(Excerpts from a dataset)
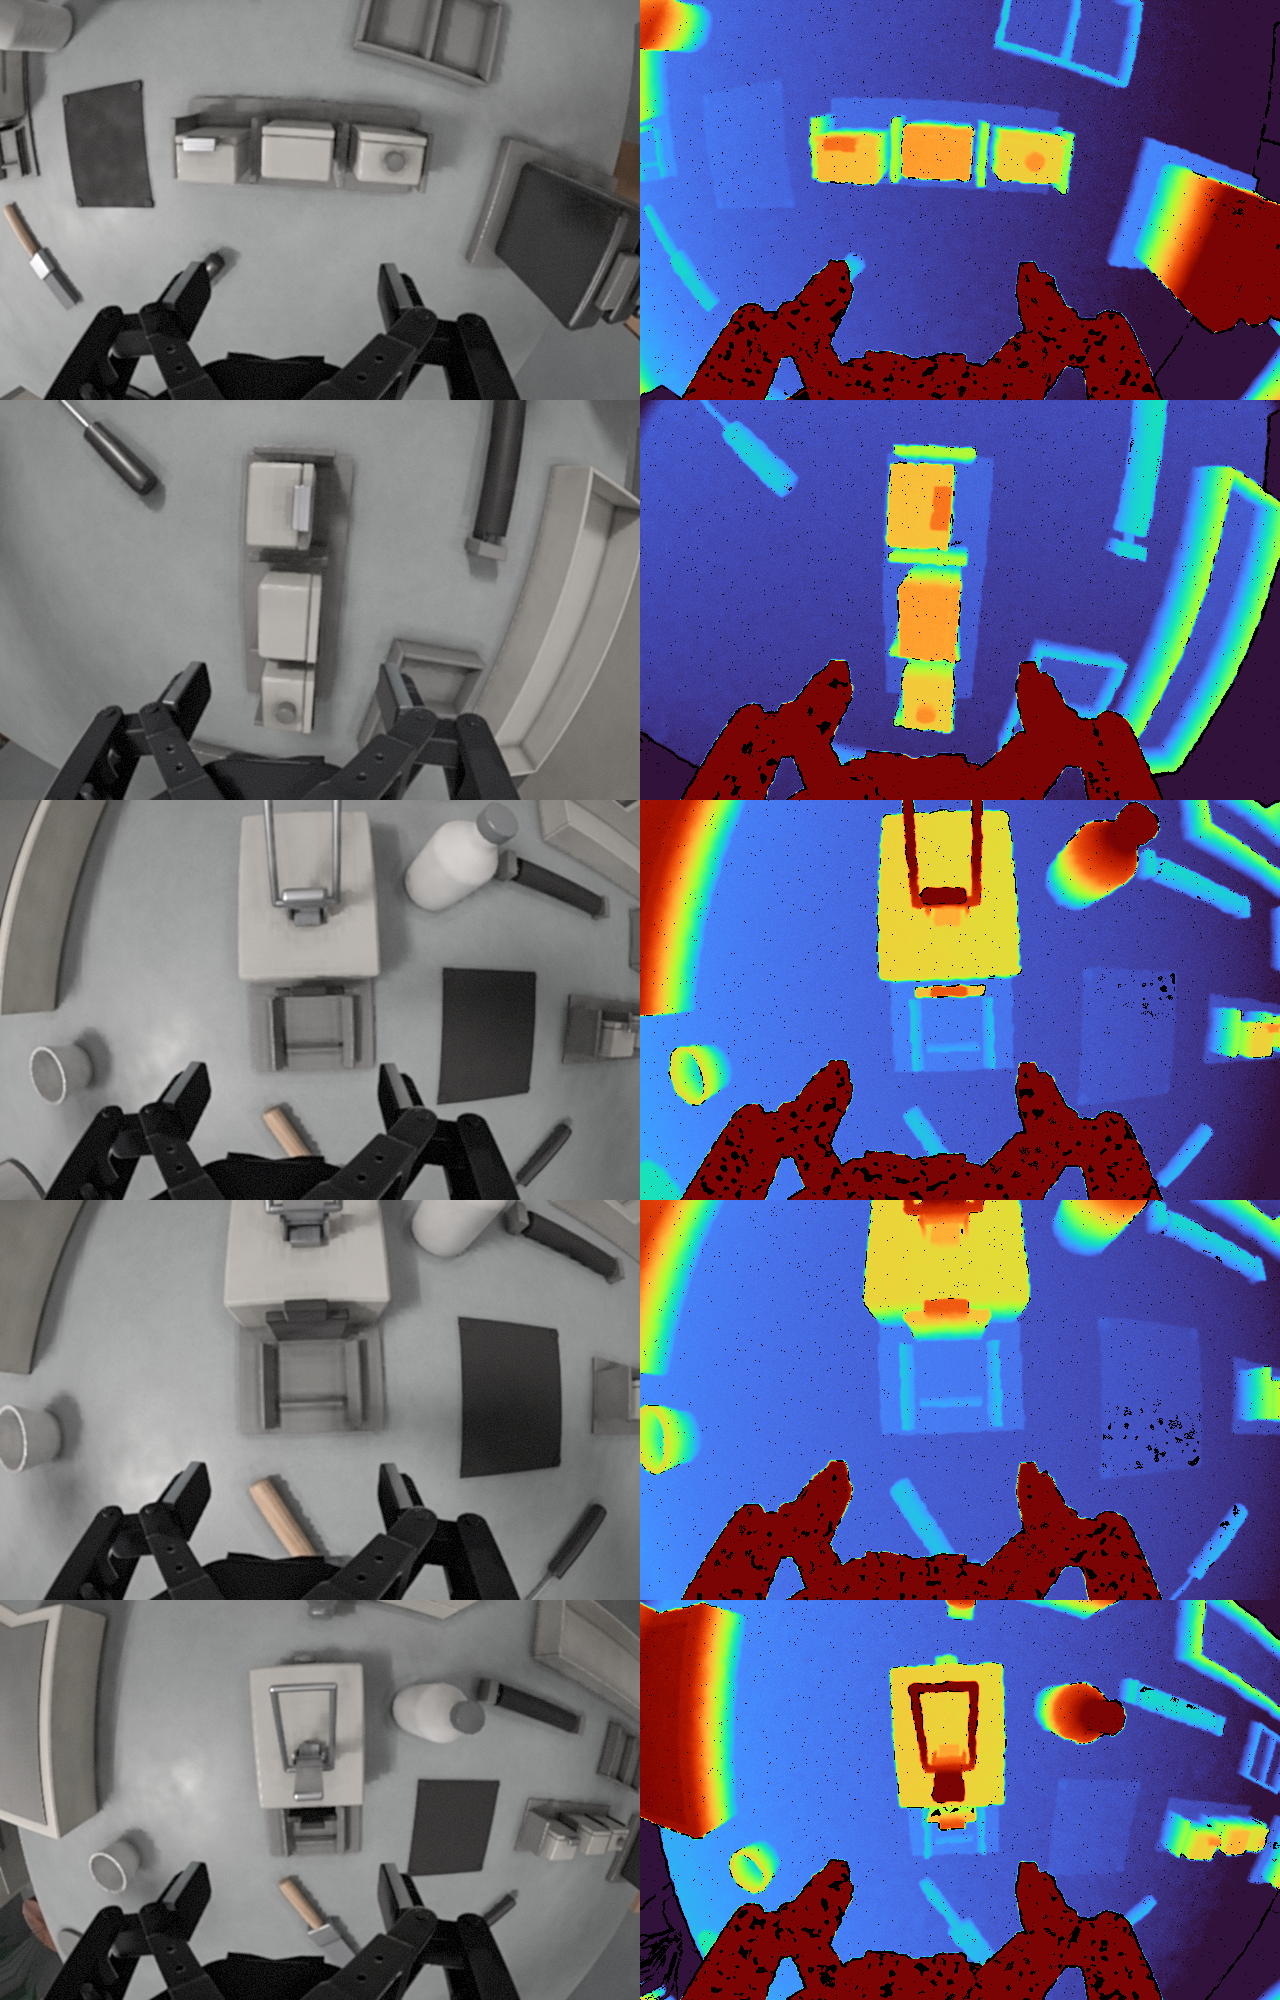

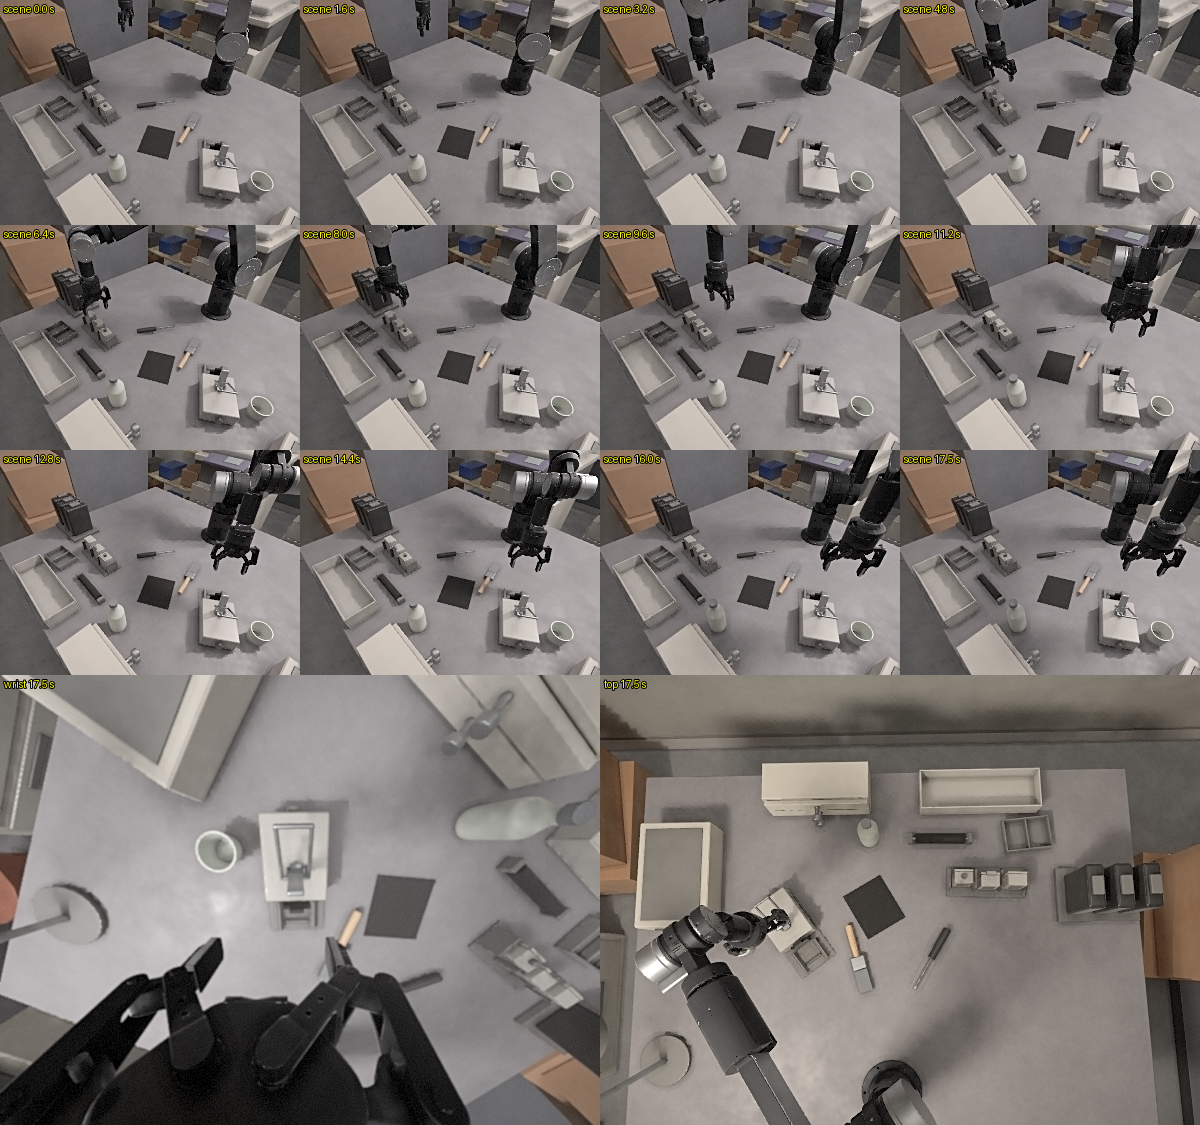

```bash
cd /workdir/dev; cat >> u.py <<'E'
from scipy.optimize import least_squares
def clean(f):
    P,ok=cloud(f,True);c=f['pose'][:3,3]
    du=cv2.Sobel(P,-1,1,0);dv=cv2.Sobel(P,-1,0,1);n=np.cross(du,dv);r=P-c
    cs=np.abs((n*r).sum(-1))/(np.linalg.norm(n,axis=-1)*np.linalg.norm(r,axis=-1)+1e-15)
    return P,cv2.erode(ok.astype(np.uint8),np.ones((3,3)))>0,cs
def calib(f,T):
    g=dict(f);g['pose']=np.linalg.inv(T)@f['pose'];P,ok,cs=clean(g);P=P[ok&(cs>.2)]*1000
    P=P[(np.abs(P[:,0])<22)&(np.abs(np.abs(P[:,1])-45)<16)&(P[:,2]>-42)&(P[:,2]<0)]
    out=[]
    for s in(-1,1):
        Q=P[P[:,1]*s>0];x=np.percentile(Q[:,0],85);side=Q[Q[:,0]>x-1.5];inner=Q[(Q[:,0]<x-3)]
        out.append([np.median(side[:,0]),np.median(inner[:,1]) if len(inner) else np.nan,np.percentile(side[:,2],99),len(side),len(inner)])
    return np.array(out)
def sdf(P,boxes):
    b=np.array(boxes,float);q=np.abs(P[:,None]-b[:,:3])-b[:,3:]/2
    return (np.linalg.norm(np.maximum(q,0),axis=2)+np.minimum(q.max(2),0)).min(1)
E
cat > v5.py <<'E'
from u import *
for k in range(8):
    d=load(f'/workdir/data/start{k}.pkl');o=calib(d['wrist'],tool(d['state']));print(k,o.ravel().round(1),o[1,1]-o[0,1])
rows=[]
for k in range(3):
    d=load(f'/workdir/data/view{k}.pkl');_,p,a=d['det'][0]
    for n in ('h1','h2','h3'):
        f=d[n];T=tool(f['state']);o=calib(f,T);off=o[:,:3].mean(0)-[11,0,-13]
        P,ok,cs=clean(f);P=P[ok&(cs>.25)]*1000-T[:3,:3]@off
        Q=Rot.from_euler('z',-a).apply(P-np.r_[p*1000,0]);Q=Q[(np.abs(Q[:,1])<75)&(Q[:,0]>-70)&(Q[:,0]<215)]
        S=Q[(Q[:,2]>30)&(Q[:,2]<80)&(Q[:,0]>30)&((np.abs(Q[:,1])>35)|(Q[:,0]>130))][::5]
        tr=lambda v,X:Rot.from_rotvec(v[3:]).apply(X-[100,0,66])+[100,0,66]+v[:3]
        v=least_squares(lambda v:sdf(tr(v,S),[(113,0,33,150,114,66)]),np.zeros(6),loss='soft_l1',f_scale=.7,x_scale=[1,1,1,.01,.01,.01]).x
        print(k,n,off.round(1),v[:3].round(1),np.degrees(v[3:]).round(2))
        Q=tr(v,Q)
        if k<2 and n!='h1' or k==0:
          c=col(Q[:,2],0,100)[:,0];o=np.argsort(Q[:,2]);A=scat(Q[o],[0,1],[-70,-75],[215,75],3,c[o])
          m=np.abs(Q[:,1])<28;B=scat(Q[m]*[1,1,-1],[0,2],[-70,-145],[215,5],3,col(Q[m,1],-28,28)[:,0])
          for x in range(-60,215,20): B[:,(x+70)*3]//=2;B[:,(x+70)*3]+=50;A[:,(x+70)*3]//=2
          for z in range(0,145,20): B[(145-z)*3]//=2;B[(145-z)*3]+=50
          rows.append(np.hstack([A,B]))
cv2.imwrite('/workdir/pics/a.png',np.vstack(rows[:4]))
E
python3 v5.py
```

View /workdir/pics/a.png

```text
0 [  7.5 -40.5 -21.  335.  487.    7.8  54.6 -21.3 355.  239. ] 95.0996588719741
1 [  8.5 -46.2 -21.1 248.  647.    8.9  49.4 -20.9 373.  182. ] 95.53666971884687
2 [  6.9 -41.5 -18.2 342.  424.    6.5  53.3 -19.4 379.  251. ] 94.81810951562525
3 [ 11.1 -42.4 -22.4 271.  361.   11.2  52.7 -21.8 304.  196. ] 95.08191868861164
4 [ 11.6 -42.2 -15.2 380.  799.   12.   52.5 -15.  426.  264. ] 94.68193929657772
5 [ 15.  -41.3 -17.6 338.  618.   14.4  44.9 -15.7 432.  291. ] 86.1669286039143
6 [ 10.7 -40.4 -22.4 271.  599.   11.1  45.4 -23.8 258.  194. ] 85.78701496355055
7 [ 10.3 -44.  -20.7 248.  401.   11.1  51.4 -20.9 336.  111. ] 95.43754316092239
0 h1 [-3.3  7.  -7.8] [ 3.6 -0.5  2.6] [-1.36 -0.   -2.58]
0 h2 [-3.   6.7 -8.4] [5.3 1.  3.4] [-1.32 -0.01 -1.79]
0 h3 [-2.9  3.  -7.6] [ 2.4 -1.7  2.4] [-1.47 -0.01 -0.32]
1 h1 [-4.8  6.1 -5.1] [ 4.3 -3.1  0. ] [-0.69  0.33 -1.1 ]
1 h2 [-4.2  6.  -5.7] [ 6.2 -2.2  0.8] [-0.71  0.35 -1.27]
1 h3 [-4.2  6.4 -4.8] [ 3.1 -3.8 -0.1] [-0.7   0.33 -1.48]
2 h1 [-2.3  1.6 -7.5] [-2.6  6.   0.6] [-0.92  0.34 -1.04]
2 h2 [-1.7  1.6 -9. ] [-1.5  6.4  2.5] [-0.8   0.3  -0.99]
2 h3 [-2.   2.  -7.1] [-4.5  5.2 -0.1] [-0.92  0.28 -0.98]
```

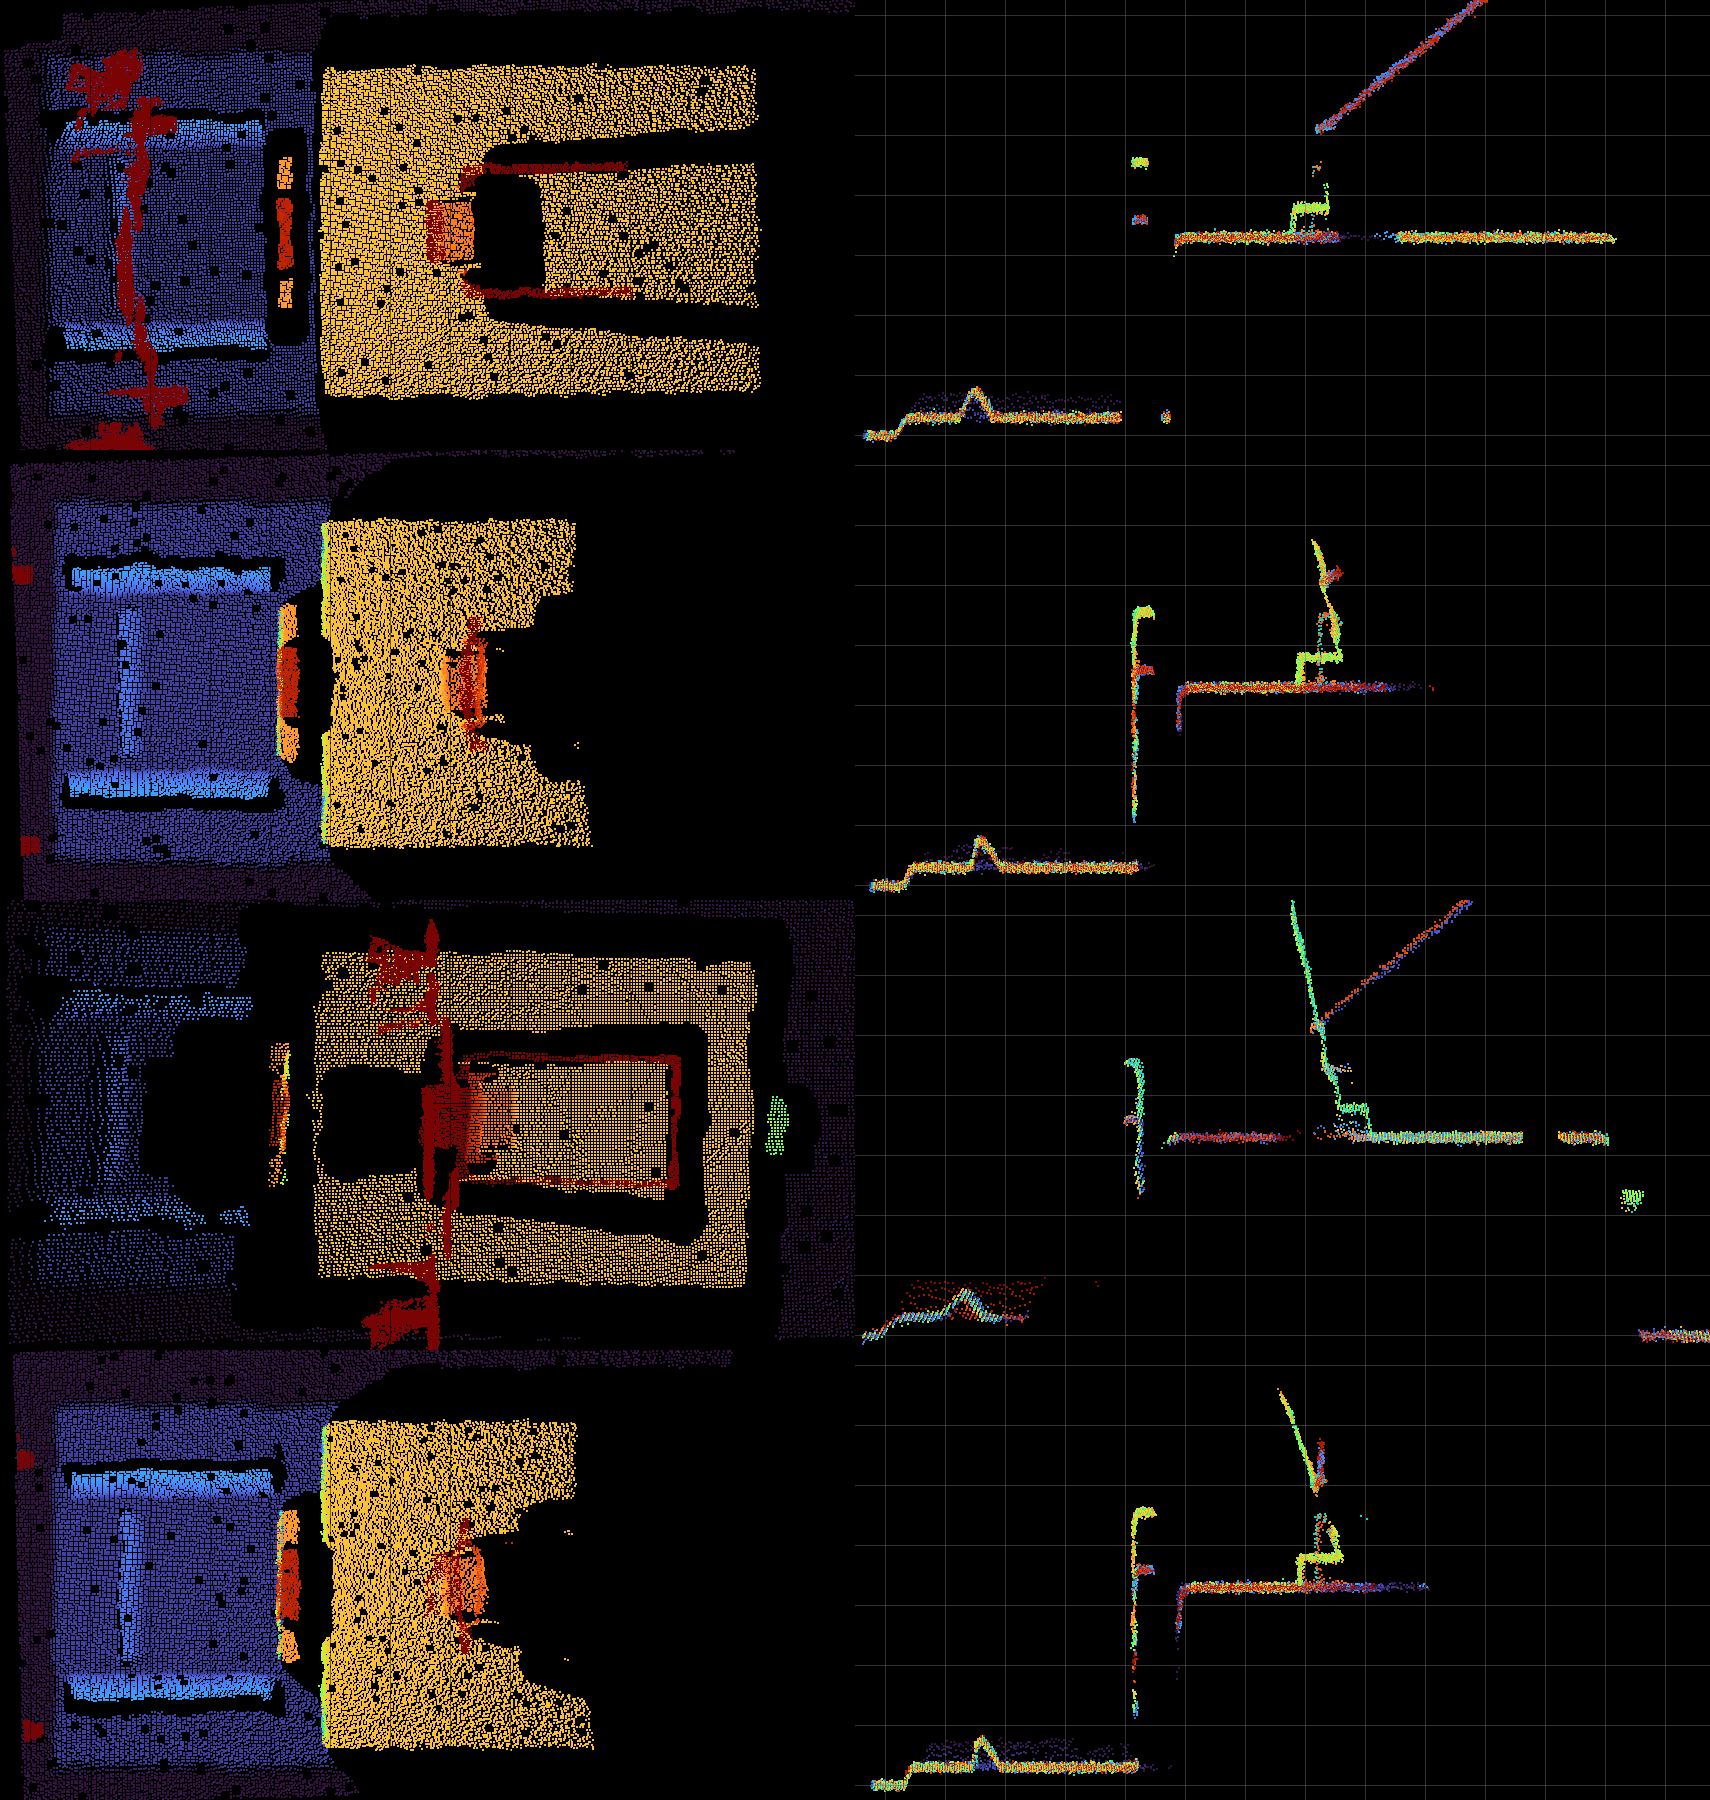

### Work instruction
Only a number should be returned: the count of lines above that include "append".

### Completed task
2